In order to make his point, he prays: “God, I know these horrible actions break your heart – even those dwelling in Hell would blush in shame.” 

With pastoral care, Patrick addresses the memory of those killed after their baptism: “And those of my children who were murdered – I weep for you, I weep for you … I can see you now starting on your journey to that place where there is no more sorrow or death. … You will rule with the apostles, prophets, and martyrs in an eternal kingdom.”

Even in an inferno of justifiable rage, Patrick extends an olive branch of redemption: “Perhaps then, even though late, they will repent of all the evil they have done – these murderers of God’s family – and free the Christians they have enslaved. Perhaps then they will deserve to be redeemed and live with God now and forever.” 

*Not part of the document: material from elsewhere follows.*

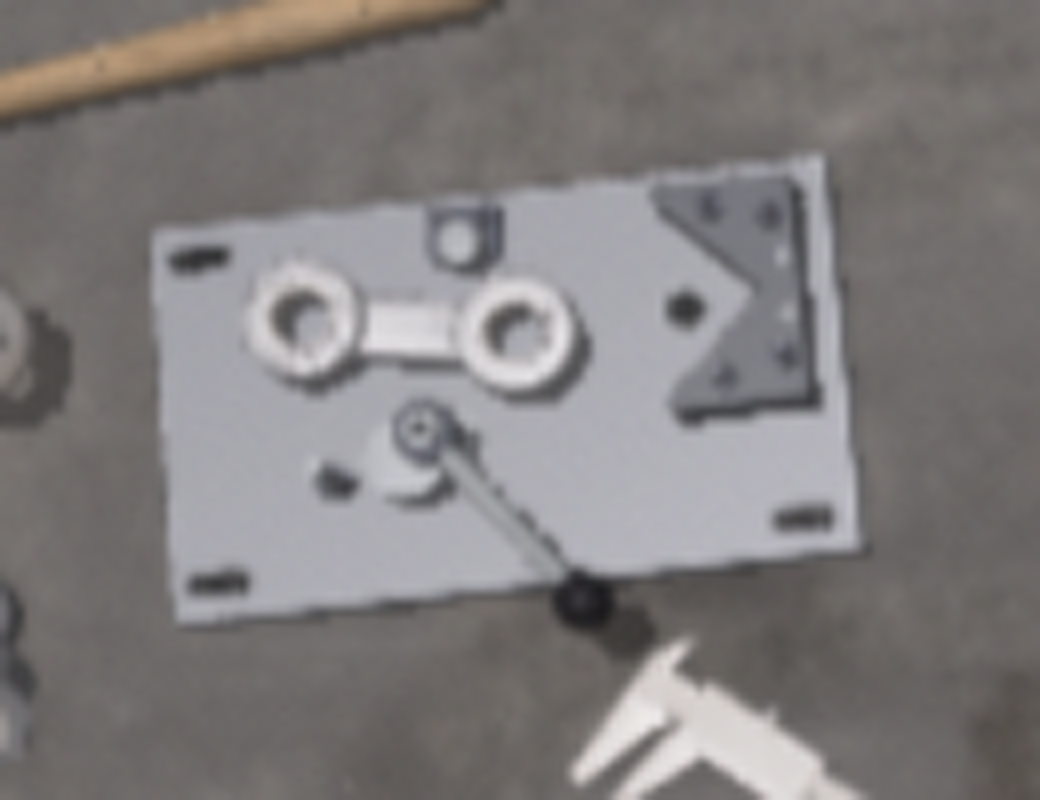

“The greatness of Patrick is beyond dispute: the first human being in the history of the world to speak out unequivocally against slavery,” writes historian Thomas Cahill, author of How the Irish Saved Civilization. “Nor will any voice as strong as his be heard again till the seventeenth century.”

All around the globe, St. Patrick’s Day is set aside to honor a great man who overcame fear with faith, overcame hate with love, and overcame prejudice with hope. Although he had every reason in the world to resist the dream to return to “walk among” the Irish, Patrick responded to the God-given impulse of his heart – even when it was most difficult. He knew the dangers and challenges and returned anyway.

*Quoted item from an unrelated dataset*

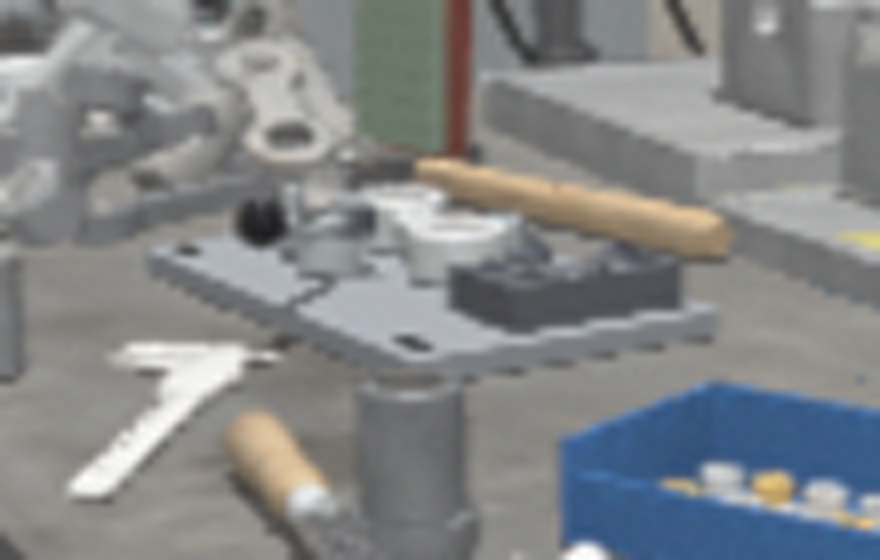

Patrick offered himself as a living example of what new life could look like for the Irish. “It is possible to be brave – to expect ‘every day … to be murdered, betrayed, enslaved – whatever may come my way’ – and yet be a man of peace and at peace, a man without sword or desire to harm, a man in whom the sharp fear of death has been smoothed away,” writes Cahill of Patrick. “He was ‘not afraid of any of these things, because of the promises of heaven; for I have put myself in the hands of God Almighty.’ Patrick’s peace was no sham: it issued from his person like a fragrance.”